You will be spending time in EC anyways!
There's spending a couple hours in the tunnel to buy that JBB (or whatever) you've been saving for, and then there's spending ... well however long it takes you to sell 250 IVU potions. We're talking a handful of hours vs. a hundred plus hours. Most players will not be spending hundreds of hours in the tunnel.
If it's going to take me 2 months of leveling to save 40k for a JBB, and alchemy can make back any money spent on it without even bothering with EC in just a week or two, then why not?
How about because if you spent that time just leveling you'd earn more plat than you would have doing alchemy AND you get XP doing it?
I didn't bother with alchemy until far too late thanks to advice like this from the forums, and I regret it.
You may have noticed I hedged my claim at the end:
unless you just like hanging out in the tunnel ...
If you're going to be a tunnel quester anyway then yes you can make (some) money on tradeskills. It'd be silly of me to deny that. But unless you're already spending a ton of time in EC (and I'd argue most players don't) then tradeskills just aren't that profitable. They can make money, but so can adventuring.
Plus, if you are a true TunnelQuester you should be spending your time on arbitrage not on tradeskills. In a single "buy low sell high" transaction you can make easily make 100x or even 1,000x the plat you'd make on even the most profitable tradeskill transaction.
So look, I <3 tradeskills. I have my Alchemy skill up pretty high, and I have every other tradeskill except Tailoring at Shawl levels or higher. And I'll freely admit you can make some money on tradeskills.
All I'm saying is that "making some money" isn't enough to honestly call tradeskills profitable. To say that you'd have to show that you can make significantly more money crafting and selling stuff than you could killing monsters and selling their stuff.
DrKvothe
03-17-2015, 07:30 PM
I'm baffled and frustrated at this point. You managed to make EVERY quote from me about focusing on selling pots instead of playing the game, even though my entire post was about how you NEVER have to stop doing what you're already doing to sell your pots.

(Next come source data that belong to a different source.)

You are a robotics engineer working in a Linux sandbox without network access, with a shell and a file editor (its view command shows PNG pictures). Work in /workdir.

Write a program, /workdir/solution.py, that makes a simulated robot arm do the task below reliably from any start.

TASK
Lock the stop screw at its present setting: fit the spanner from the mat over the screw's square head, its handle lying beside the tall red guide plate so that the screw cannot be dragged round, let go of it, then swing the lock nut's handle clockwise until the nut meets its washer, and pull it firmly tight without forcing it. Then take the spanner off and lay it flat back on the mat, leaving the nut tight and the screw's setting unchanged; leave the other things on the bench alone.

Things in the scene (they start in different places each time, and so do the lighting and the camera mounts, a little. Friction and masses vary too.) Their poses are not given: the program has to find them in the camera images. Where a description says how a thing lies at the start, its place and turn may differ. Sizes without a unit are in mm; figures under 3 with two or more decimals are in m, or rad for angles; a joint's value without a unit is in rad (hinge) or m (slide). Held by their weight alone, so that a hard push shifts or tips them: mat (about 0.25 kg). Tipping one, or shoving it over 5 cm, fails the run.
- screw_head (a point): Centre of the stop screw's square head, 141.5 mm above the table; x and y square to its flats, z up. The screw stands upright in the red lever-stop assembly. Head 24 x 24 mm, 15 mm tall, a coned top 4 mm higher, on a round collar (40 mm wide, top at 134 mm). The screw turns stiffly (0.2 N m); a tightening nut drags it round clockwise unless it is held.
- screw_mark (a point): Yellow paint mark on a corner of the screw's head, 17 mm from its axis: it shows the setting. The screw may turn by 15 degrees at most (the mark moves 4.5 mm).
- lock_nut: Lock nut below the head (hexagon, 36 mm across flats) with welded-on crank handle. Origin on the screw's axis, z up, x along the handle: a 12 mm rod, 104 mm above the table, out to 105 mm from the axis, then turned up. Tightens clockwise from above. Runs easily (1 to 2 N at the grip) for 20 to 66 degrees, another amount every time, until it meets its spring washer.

Also, 1500 platinum over 125 hours from selling 2 10-dose IVU pots (400pp total) per hour?
Nevermind, I'm done here. I've left a cogent argument for others to comprehend, even if you insist on twisting my words into the exact opposite of what I'm saying just to prove your point. Good day, sir, I will see you later in other threads.
loramin
03-17-2015, 08:26 PM
I'm baffled and frustrated at this point. You managed to make EVERY quote from me about focusing on selling pots instead of playing the game, even though my entire post was about how you NEVER have to stop doing what you're already doing to sell your pots.
Baffled? Your post was about "how you NEVER have to stop" and my post was about "yes, actually you do". Seems clear enough.
Also, 1500 platinum over 125 hours from selling 2 10-dose IVU pots (400pp total) per hour?
Shoot, I somehow lost a zero somewhere. 250 potions * 200 plat/potion = 50,000 plat. 50,000 plat * 30% profit margin = 15k, not 1.5k. My apologies: I get why you were baffled there.
But I think my argument still stands, it's just not as extreme. If you compare that to Seafuries you're talking 20-30 hours, or if you compare porting it's 50 hours; both are a lot less than 125. And again, that 125 was just the time to sell, assuming a (generous) rate of sale of two potions an hour; it did not even include the time to create or run back and forth. And that's 125 hours of 0 experience.
Other than that I don't think there's anything to be baffled by. You seemed to ignore a lot of the time involved, and I drew attention to it. Not much more to it than that.
Nevermind, I'm done here. I've left a cogent argument for others to comprehend, even if you insist on twisting my words into the exact opposite of what I'm saying just to prove your point. Good day, sir, I will see you later in other threads.
Fair enough; I think we've both made our points, and others can decide what they think.